Opinión

Acosos, escraches y conjunciones adversativas

Me encanta llegar tarde a los temas de pretendida actualidad, ya que ello me permite leer, ver y escuchar lo que el asunto ha dado de sí y garantiza que las majaderías que uno está en disposición de aportar no desdecirán de las dichas y escritas por alguno de mis muchos antecesores. Cuando algún improbable lector aborde estas líneas la nefasta experiencia lenense del vicepresidente Iglesias y la ministra Montero probablemente esté olvidada, desplazada por el virus que no da tregua, las ejemplares andanzas del Emérito o el fichaje de Messi, lo que me permite hacer una sosegada reflexión sin la servidumbre de la primicia: el análisis de determinadas cuestiones nunca debiera ir sucedido de la conjunción adversativa “pero”. ¿Lioso? Seguro que queda más claro con un par de ejemplos: “Yo no soy racista, pero…” o “el machismo es una lacra, pero…”. Innecesario a la par que feo.

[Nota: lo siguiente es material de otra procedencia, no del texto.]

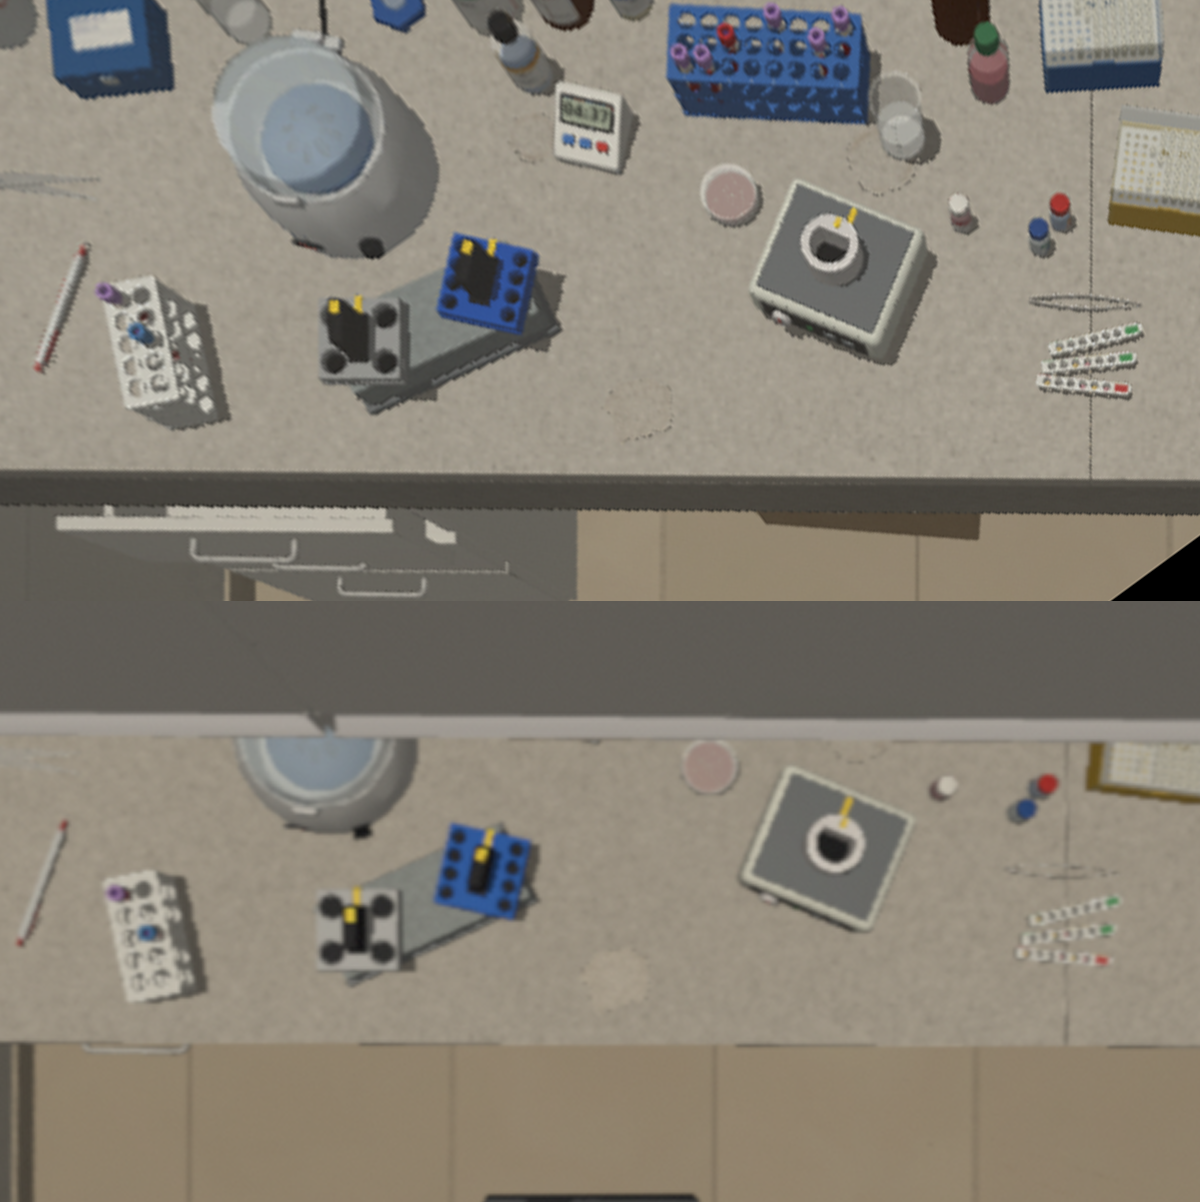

Con el hostigamiento sufrido por Iglesias / Montero en sus frustradas vacaciones debería haber ocurrido lo expuesto: una condena sin paliativos que afeara a los energúmenos la ausencia del más elemental de los civismos sin que la citada conjunción tuviera cabida en el discurso en lugar de enfrascarnos en debates semánticos acerca de si escrache o acoso son lo mismo o cosa distinta y señalando concomitancias y discordancias como si estuviéramos dirimiendo si son galgos o podencos.

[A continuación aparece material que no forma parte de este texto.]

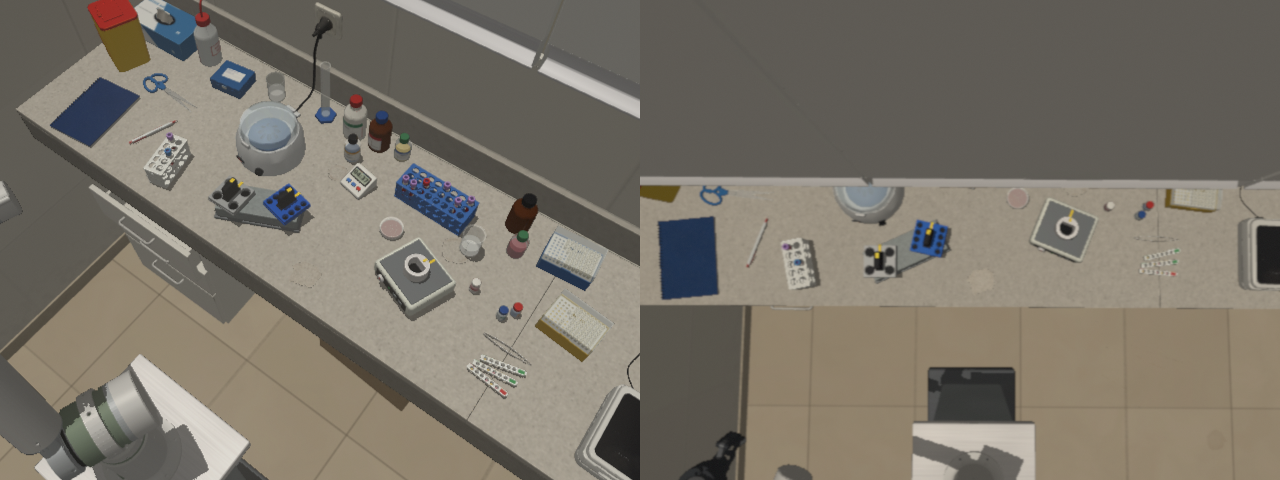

Hay que estar muy ocioso, valorar muy poco el tiempo propio, tener la chaveta escasamente amueblada y sentir un desprecio olímpico por las más elementales normas democráticas para que lo mejor que se te ocurra hacer un fin de semana sea ir a increpar e insultar a representantes políticos a su domicilio mientras desarrollan actividades de ámbito familiar.

La justificación esgrimida para tan poco edificante actitud es que en un pasado bastante reciente el ahora vicepresidente apoyó los escraches sufridos por miembros de gobiernos del PP tildándolos de “jarabe democrático de los de abajo” y, quizá porque nunca he sido un alumno aplicado, me reconozco incapaz de recordar la clase de ética en la que se impartió que para corregir lo que nos resulta aberrante hay que reproducirlo en otros o que un mal se cura con otro similar. Incauto de mí, siempre pensé que lo que nos convertía en mejores que aquello que aborrecíamos era comportarnos, llegado el caso, de manera totalmente antitética. Cuán errado estaba.

Deduzco de todo esto que quizá lo que molestaba a algunos antes no era ver a personas vociferantes soltando lindezas en los domicilios de cargos públicos electos, sino que el juicio podía variar en función de las simpatías o antipatías hacia ejecutores y receptores. Lo que viene siendo la ley del embudo, vamos. Quizá, especulo nuevamente, no somos tantos aquellos a quienes nos resultaba deleznable entonces, advirtiendo de que se trataba de un juego muy peligroso al que todos sabíamos jugar, y nos sigue resultando deleznable ahora, independientemente de casuísticas menores o de cuáles sean los coyunturales protagonistas de la función. Hay que estar muy ocioso, valorar muy poco el tiempo propio, tener la chaveta escasamente amueblada y sentir un desprecio olímpico por las más elementales normas democráticas para que lo mejor que se te ocurra hacer un fin de semana sea ir a increpar e insultar a representantes políticos a su domicilio mientras desarrollan actividades de ámbito familiar.

La sensación que me produce un comportamiento así no es fácil de definir: ¿Desazón? ¿Incomodidad? Bah, dejémoslo en asco. Sin peros que valgan.